Dissertation

Kollektives Verkehrsgedächtnis zur Unterstützung vernetzter automatisierter Verkehrsteilnehmer

Autor*in:
Timo Woopen
Seitenzahl:
202
Jahr:
2025
Sprache:
Deutsch
Format:
digital

Lernen ist Erfahrung. Alles andere ist einfach nur Information.“ Dieses Zitat von Albert Einstein gilt auch für die Mobilität, die sich in einer der größten Revolutionen seit der Erfindung des Verbrennungsmotors befindet. Das vernetzte und automatisierte Fahren verspricht, die Mobilität der Zukunft nachhaltig sicherer und komfortabler zu gestalten. Megatrends wie künstliche Intelligenz (KI) und Konnektivität ermöglichen die zentralisierte Datensammlung und darauf aufbauendes Lernen zur kontinuierlichen Verbesserung implementierter Funktionen. Der Mensch lernt sicheres und komfortables Fahren durch den Aufbau eigener Erfahrung und das implizite Bewerten eigener und fremder Manöver in seiner Umgebung und baut so ein orts- und zeitcodiertes (raumzeitliches) Pendlerwissen auf. Dennoch werden automatisierte Fahrfunktionen meist generisch für den gesamten Anwendungsfall entwickelt und optimiert. Die Sammlung und Generierung von raumzeitlicher Erfahrung birgt das Potenzial, vernetzte automatisierte Fahrzeuge durch eigene oder fremde Erfahrung, ähnlich dem menschlichen Lernprozess, im Feld zu unterstützen. In dieser Arbeit wird daher ein kollektives Verkehrsgedächtnis zur Unterstützung insbesondere von vernetzten automatisierten Fahrzeugen durch die Aggregierung von raumzeitlichem Flottenwissen erforscht und prototypisch umgesetzt.
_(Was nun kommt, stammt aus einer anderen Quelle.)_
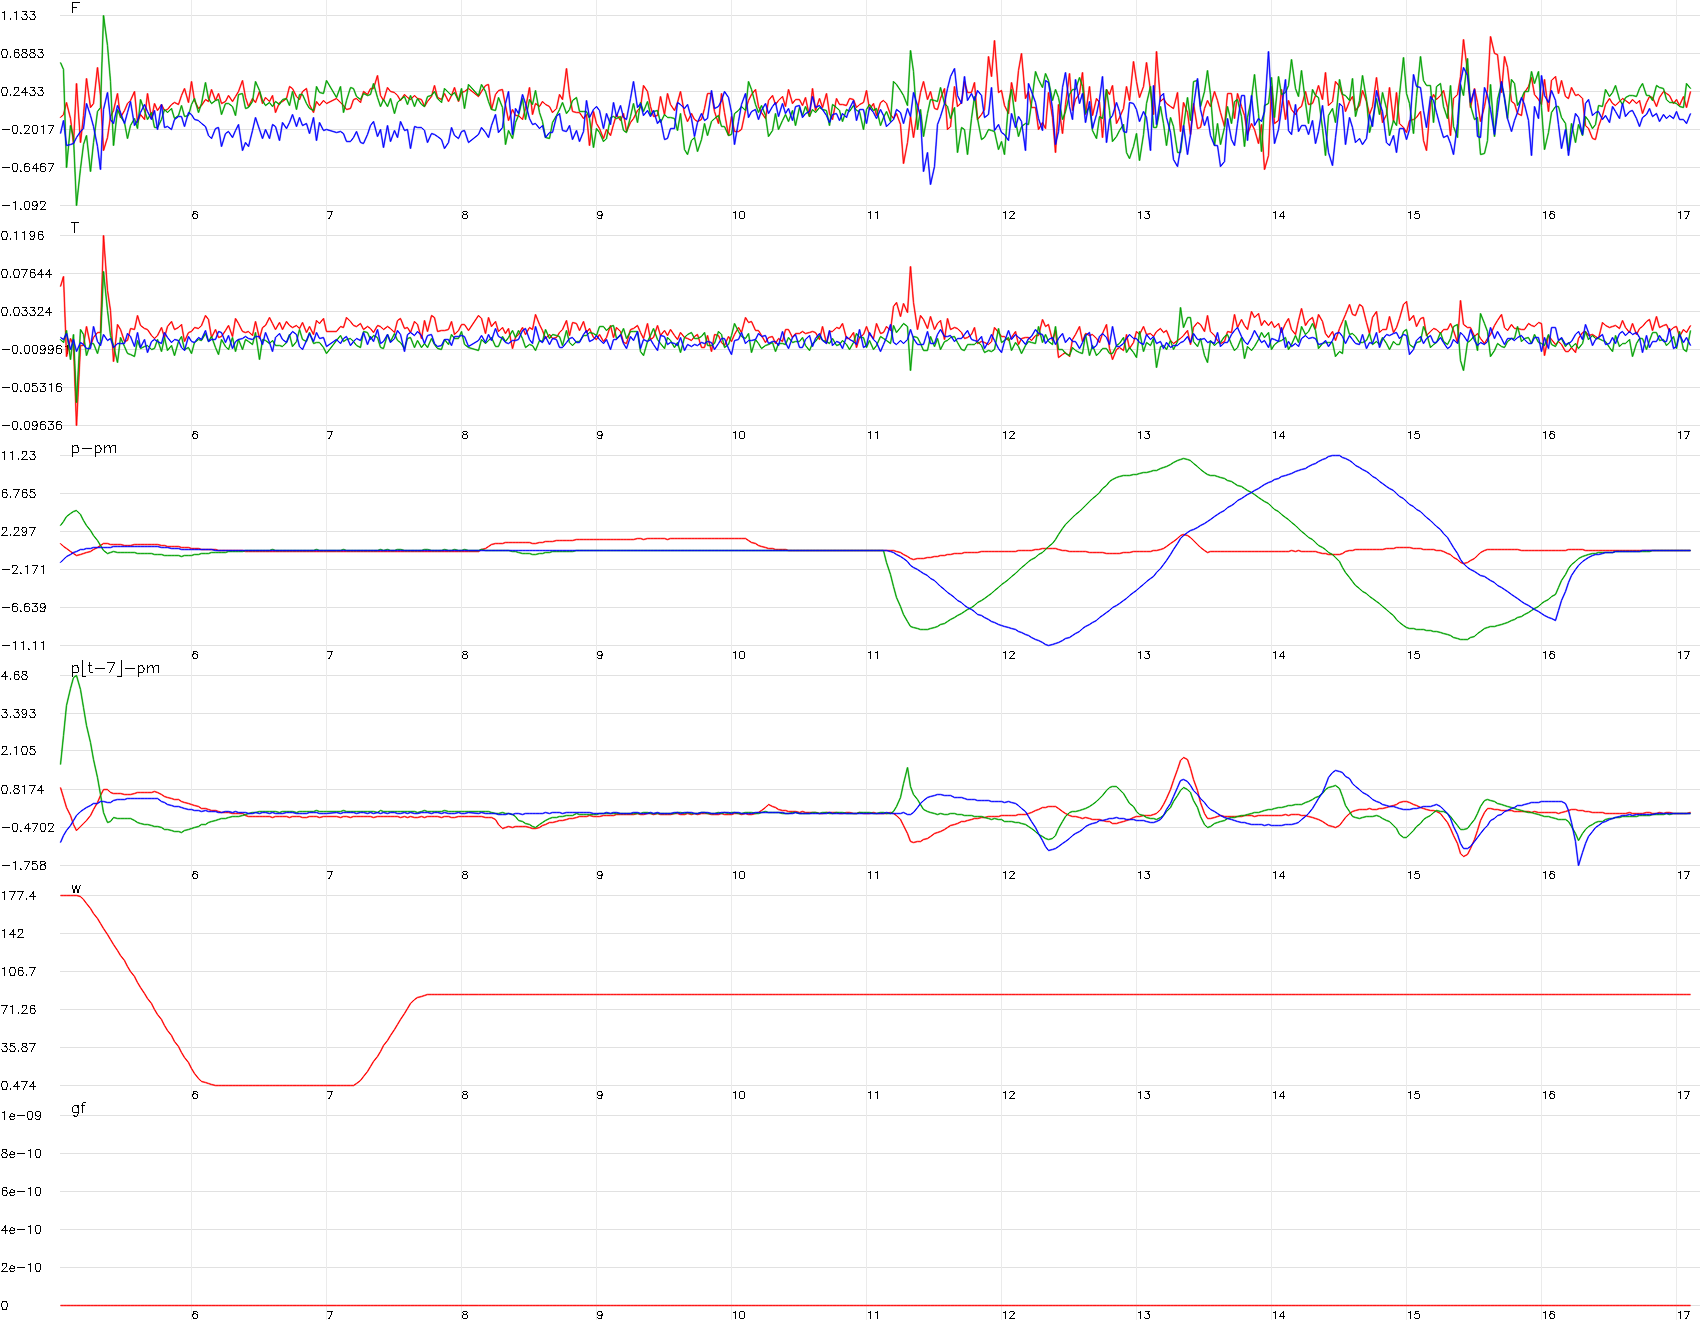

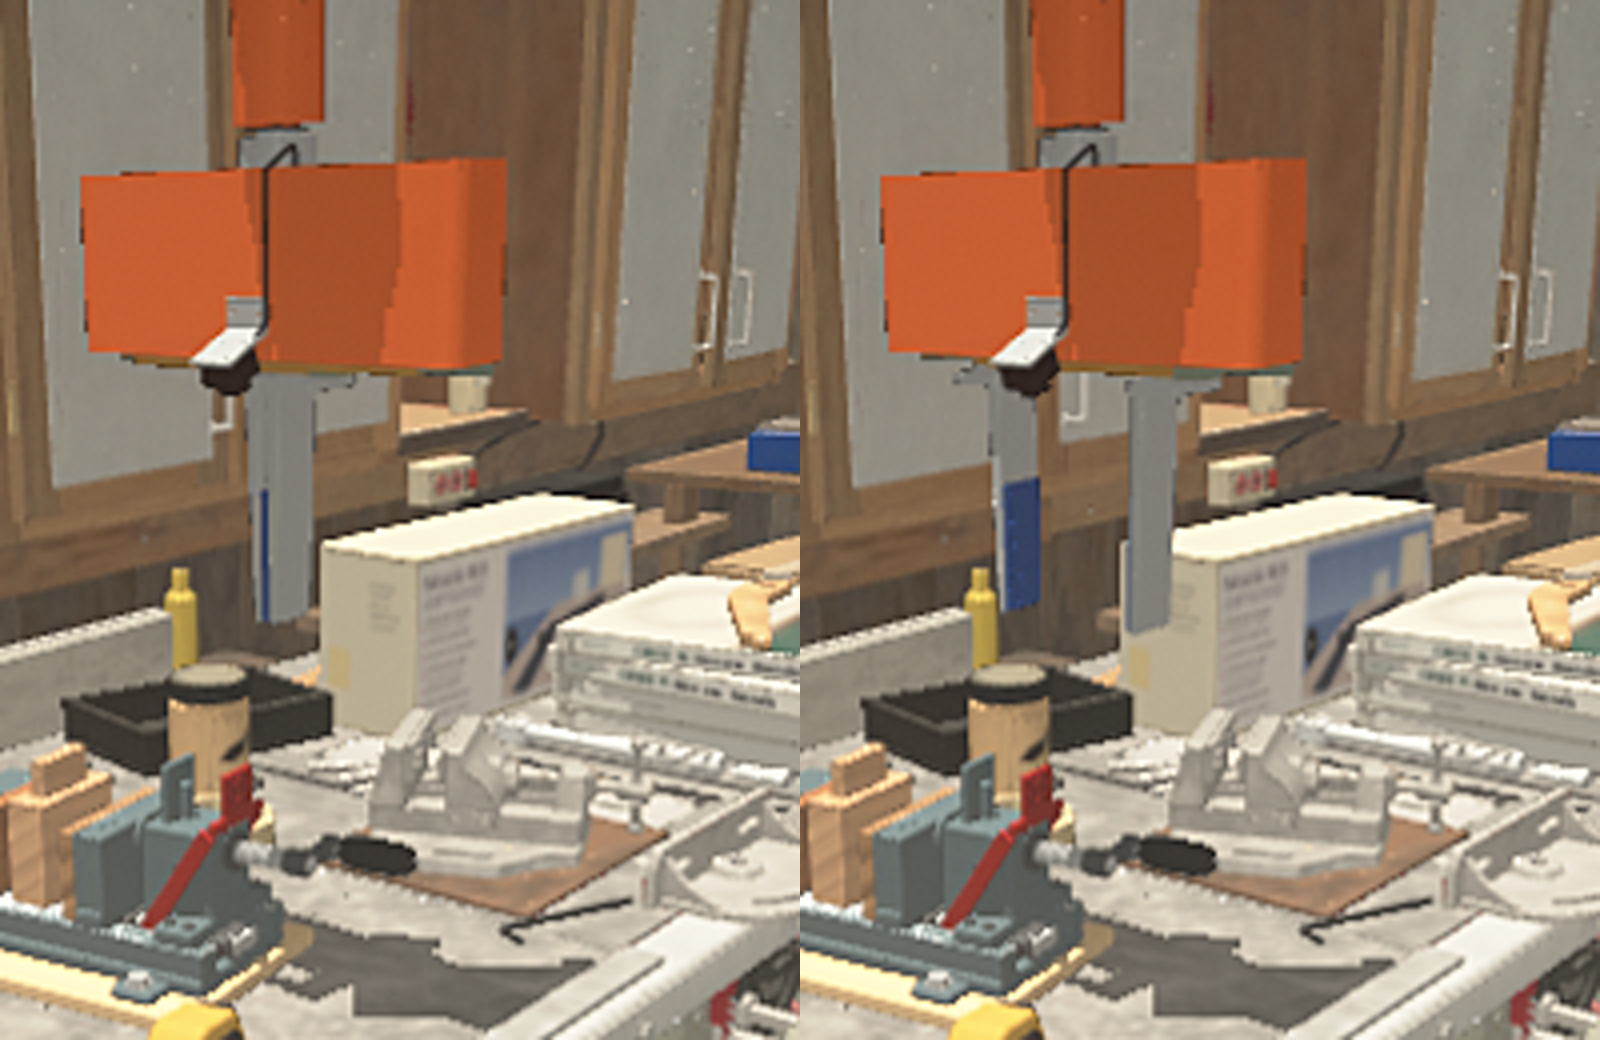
Zu diesem Zweck wird untersucht, wie Flottenwissen aufgebaut und die darin enthaltene Erfahrung beschrieben werden kann. Hierfür werden Bewertungsaspekte und Metriken eingeführt und kombiniert, um Erfahrung a posteriori aus erlebten Situationen abzuleiten. Dabei wird berücksichtigt, dass Erfahrung für automatisierte Fahrzeuge nicht nur aus eigenen Erlebnissen, sondern auch aus denen einer Flotte oder aus Daten zusätzlicher Infrastruktur aggregiert werden kann. Für die Sammlung von Erlebnissen und die Ableitung relevanter Erfahrung wird eine Cloud-Architektur entwickelt, die Daten verschiedener Fahrzeuge und weiterer Datenquellen in Echtzeit verarbeiten und auf Basis von Analyseregeln für die weitere Nutzung durch verschiedene Applikationen ablegen und bereitstellen kann. Diese Architektur bildet die Basis für die beispielhafte Umsetzung einer Applikation zur Generierung von Trajektorienvorschlägen an urbanen Kreuzungen durch Nutzung der gesammelten raumzeitlichen Erfahrung.

Die Ergebnisse zeigen, dass Trajektorien a posteriori durch die Kombination geeigneter Metriken auf verschiedenen Bewertungsaspekte evaluiert werden können, um Erfahrung daraus abzuleiten. Diese Erfahrung lässt sich mittels vergleichbarer Kennzahlen ausdrücken und kann für die Nutzung in verschiedenen Applikationen nutzbar gemacht werden. Im Vergleich mit einem konventionellen Trajektorienplaner zeigt die Nutzung des erfahrungsbasierten Trajektorienvorschlags erkennbare positive Einflüsse auf den Komfort und die Sicherheit der geplanten und ausgeführten Trajektorie während der normalen Fahrt. Weiterhin zeigt die Nutzung von raumzeitlicher Erfahrung großes Potenzial bei der Bewältigung von Situationen, die aufgrund zeitlicher oder räumlicher Änderungen der Verkehrsumgebung, wie bspw. bei temporären Baustellen, entstehen.